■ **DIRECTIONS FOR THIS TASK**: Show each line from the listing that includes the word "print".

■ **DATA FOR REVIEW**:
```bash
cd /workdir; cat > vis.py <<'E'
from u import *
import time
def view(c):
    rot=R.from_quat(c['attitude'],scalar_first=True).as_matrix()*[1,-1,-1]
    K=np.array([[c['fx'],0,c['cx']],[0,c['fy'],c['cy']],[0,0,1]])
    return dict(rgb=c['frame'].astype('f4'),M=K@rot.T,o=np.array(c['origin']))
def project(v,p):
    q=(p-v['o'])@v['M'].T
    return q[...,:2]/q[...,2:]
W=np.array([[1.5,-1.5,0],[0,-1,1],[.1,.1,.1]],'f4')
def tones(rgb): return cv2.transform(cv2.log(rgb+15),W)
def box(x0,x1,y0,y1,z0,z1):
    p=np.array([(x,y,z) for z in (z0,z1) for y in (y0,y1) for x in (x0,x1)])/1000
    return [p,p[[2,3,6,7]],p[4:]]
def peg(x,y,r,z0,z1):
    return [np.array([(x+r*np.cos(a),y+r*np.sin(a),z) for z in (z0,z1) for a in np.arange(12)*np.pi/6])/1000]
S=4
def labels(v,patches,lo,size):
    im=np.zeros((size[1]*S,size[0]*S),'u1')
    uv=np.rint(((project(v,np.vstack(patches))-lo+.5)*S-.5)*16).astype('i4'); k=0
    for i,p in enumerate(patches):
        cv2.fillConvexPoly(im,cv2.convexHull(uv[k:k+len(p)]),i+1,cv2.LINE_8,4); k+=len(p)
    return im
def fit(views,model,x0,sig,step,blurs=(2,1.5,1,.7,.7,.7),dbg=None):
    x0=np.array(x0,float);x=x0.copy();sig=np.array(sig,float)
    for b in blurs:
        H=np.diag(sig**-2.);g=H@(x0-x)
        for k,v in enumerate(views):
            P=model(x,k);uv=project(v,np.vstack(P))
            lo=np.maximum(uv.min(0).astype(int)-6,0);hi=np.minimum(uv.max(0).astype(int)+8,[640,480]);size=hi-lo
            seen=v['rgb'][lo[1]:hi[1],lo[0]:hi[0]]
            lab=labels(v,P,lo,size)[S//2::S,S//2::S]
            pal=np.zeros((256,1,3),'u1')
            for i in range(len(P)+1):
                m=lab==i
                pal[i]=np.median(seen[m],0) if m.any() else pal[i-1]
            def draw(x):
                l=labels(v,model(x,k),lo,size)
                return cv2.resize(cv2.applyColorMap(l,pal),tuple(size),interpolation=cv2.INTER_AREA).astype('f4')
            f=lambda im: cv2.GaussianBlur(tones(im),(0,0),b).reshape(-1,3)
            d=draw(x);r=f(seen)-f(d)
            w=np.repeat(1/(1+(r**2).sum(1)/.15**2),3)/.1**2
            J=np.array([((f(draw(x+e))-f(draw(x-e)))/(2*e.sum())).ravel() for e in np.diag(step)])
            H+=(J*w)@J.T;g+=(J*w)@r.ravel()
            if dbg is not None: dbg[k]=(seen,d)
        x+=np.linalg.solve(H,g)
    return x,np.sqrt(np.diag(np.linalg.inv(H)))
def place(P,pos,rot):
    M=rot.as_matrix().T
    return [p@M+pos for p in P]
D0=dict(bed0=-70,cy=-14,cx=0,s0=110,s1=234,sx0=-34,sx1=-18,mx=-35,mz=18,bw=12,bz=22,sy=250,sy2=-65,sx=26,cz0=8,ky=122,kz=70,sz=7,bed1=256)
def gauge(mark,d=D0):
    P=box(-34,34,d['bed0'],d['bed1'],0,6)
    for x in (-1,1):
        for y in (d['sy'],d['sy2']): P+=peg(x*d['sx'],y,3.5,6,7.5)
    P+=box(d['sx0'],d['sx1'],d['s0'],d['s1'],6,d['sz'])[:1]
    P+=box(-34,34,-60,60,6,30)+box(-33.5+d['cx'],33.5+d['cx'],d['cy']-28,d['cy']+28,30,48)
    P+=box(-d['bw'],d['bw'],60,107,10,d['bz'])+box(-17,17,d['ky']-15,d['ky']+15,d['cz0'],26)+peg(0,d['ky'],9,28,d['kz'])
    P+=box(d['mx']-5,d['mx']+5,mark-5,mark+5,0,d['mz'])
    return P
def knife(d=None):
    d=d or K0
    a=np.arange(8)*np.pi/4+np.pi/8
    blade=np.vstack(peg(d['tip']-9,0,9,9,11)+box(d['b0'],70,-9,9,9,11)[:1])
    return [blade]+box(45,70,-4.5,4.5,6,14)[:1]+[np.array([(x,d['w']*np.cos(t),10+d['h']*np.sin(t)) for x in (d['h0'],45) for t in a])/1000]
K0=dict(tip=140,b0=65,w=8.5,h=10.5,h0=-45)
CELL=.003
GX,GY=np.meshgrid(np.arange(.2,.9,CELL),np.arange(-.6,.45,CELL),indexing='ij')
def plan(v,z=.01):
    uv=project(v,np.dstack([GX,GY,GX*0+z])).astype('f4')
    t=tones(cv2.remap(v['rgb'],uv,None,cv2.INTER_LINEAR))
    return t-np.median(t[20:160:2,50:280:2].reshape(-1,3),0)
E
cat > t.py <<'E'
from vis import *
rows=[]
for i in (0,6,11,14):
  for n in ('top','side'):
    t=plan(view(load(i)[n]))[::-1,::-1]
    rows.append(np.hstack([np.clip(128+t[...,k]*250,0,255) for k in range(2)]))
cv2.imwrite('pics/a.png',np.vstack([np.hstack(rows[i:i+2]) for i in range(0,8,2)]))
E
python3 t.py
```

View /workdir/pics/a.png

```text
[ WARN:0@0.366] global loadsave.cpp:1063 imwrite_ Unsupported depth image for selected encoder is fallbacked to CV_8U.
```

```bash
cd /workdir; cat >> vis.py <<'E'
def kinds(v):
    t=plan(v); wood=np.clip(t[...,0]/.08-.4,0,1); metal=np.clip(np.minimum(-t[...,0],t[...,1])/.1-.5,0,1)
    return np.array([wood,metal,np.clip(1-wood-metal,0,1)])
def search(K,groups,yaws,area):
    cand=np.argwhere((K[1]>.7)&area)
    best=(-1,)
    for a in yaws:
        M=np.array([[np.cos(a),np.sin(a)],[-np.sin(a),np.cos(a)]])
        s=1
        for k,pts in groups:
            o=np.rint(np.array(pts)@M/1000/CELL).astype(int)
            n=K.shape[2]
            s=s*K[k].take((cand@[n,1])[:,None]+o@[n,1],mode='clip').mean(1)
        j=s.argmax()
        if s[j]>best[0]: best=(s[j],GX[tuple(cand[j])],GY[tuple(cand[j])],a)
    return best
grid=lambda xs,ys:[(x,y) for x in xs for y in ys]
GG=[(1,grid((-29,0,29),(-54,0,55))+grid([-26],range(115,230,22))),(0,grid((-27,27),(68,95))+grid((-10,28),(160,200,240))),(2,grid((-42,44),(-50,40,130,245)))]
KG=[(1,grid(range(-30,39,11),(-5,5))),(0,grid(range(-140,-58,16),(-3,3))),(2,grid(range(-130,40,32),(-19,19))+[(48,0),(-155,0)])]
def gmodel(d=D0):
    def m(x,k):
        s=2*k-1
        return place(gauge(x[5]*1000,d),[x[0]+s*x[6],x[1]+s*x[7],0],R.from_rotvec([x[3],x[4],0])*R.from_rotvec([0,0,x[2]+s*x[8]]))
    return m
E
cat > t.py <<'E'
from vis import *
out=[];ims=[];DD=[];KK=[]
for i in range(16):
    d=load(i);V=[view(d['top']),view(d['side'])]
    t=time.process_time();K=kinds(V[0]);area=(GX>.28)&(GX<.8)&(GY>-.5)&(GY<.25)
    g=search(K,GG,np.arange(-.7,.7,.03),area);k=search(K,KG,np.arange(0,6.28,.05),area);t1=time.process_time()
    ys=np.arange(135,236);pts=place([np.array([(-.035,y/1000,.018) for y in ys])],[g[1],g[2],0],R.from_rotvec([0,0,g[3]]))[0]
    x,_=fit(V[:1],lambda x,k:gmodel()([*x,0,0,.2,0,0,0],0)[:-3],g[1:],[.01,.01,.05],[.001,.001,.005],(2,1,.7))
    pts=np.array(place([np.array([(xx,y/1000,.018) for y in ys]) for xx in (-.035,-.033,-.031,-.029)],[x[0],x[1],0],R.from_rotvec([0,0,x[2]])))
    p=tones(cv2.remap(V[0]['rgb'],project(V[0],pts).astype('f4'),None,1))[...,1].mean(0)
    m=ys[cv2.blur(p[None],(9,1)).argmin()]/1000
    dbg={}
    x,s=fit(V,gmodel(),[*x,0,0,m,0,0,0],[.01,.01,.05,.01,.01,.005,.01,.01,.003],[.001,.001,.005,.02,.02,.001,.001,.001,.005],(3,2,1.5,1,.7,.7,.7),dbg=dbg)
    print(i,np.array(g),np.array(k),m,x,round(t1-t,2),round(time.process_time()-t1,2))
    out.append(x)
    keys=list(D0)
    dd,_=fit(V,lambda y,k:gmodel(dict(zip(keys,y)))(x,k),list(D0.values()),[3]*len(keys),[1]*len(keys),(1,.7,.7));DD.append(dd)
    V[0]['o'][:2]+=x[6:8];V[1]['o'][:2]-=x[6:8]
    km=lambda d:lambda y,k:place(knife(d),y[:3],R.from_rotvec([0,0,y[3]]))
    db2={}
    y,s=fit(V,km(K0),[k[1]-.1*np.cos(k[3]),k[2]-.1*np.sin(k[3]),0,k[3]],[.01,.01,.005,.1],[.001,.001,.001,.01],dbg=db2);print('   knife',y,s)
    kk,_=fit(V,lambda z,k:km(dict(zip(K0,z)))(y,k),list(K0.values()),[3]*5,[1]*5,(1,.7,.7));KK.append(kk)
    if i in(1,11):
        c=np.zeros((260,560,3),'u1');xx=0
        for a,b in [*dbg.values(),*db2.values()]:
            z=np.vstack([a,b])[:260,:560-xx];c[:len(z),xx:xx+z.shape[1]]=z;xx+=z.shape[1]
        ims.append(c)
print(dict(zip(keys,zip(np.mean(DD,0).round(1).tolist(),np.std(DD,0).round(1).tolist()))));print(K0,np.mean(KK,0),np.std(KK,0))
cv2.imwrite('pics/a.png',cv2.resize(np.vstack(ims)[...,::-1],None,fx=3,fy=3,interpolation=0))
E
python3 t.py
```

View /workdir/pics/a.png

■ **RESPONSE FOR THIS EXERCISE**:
    print(i,np.array(g),np.array(k),m,x,round(t1-t,2),round(time.process_time()-t1,2))
    y,s=fit(V,km(K0),[k[1]-.1*np.cos(k[3]),k[2]-.1*np.sin(k[3]),0,k[3]],[.01,.01,.005,.1],[.001,.001,.001,.01],dbg=db2);print('   knife',y,s)
print(dict(zip(keys,zip(np.mean(DD,0).round(1).tolist(),np.std(DD,0).round(1).tolist()))));print(K0,np.mean(KK,0),np.std(KK,0))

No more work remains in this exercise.